有效地更新特征中大型稀疏矩阵的某些块？

Question

Suppose that I have a large sparse matrix with the following pattern:

• the number of nonzeros per column and their locations are fixed
• only matrix block A and B will change and the rest of the matrix stays static; (blocks A and B themselves are also sparse with fixed nonzero locations)

As instructed in the document , i've initialized the above matrix by

• reserving the exact number of nonzeros per column for the column major sparse matrix
• inserting column by column
• inserting from the smallest row index per column

In later part of the program, it's natural to reuse the matrix and only updates the A, B blocks inplace.
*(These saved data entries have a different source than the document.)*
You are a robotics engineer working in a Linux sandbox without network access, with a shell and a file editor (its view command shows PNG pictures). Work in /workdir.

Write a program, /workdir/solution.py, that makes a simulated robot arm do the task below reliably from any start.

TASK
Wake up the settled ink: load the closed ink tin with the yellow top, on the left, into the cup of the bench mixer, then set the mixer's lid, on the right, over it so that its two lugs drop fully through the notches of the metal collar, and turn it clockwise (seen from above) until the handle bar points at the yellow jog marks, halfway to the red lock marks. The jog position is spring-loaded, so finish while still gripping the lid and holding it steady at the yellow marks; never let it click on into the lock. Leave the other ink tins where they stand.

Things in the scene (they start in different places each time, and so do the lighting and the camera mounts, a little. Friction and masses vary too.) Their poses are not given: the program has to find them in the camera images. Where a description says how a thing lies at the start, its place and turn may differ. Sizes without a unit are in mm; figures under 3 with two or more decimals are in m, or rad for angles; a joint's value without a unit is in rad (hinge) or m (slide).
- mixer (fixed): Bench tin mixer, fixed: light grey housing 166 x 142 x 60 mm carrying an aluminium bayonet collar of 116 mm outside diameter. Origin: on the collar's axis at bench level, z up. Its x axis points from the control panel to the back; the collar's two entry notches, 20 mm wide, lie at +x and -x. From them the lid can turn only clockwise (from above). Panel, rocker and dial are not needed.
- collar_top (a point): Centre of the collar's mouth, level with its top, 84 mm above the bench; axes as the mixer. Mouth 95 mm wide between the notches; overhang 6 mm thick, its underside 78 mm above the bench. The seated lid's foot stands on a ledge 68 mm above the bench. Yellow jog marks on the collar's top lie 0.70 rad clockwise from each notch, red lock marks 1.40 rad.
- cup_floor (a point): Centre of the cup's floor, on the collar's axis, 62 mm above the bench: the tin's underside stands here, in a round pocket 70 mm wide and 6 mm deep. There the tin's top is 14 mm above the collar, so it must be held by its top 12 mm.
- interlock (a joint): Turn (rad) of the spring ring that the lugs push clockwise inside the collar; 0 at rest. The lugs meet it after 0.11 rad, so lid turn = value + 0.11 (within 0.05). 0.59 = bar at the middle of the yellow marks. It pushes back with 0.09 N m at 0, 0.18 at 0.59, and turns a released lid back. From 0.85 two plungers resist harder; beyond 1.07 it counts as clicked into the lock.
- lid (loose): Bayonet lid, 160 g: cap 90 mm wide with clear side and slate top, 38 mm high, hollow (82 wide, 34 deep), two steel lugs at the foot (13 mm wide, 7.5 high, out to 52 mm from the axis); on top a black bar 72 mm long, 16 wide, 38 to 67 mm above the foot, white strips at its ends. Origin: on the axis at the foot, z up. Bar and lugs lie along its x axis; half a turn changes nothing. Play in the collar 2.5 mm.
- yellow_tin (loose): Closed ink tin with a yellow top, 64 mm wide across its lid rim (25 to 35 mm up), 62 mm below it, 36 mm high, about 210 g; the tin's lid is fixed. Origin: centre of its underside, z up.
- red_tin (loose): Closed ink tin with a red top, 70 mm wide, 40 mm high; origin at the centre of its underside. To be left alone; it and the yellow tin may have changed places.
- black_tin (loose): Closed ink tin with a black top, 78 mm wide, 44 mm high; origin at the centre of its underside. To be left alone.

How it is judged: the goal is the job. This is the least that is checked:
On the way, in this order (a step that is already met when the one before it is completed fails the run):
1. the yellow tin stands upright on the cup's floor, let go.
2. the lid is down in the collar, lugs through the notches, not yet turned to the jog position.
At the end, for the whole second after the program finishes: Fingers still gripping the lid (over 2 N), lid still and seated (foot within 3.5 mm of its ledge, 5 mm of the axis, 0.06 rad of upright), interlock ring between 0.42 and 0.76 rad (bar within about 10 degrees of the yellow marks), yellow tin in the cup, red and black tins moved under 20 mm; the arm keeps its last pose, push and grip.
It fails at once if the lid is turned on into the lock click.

Possible ways are:

1. accessing existing entries by coeffRef , would introduce binary search so not preferred here.
2. iterating over the outer and inner dimensions as documented here

However, it seems a bit unnecessary to iterate over all nonzero entries since most part of the sparse matrix stays the same.

Is it possible to update A, B inplace without iterating over all nonzeros in the matrix?

Answer 1

From what I can tell, the InnerIterator can be used used for this and runs in constant time.

Eigen::Index col = 1;
Eigen::Index offset_in_col = 1;

using SparseMatrixD = Eigen::SparseMatrix<double>;
SparseMatrixD mat = ...;

SparseMatrixD::InnerIterator i =
      SparseMatrixD::InnerIterator(mat, col) + offset_in_col;
assert(i.row() == 1);
assert(i.col() == 1);
assert(i.value() == C);

This should access the value C. All you need to know is how many nonzero elements are per column (or inner dimension in general). You don't need to know how many nonzero columns (outer dimensions) are stored because that array ( SparseMatrix.outerIndexPtr() ) has one entry per column.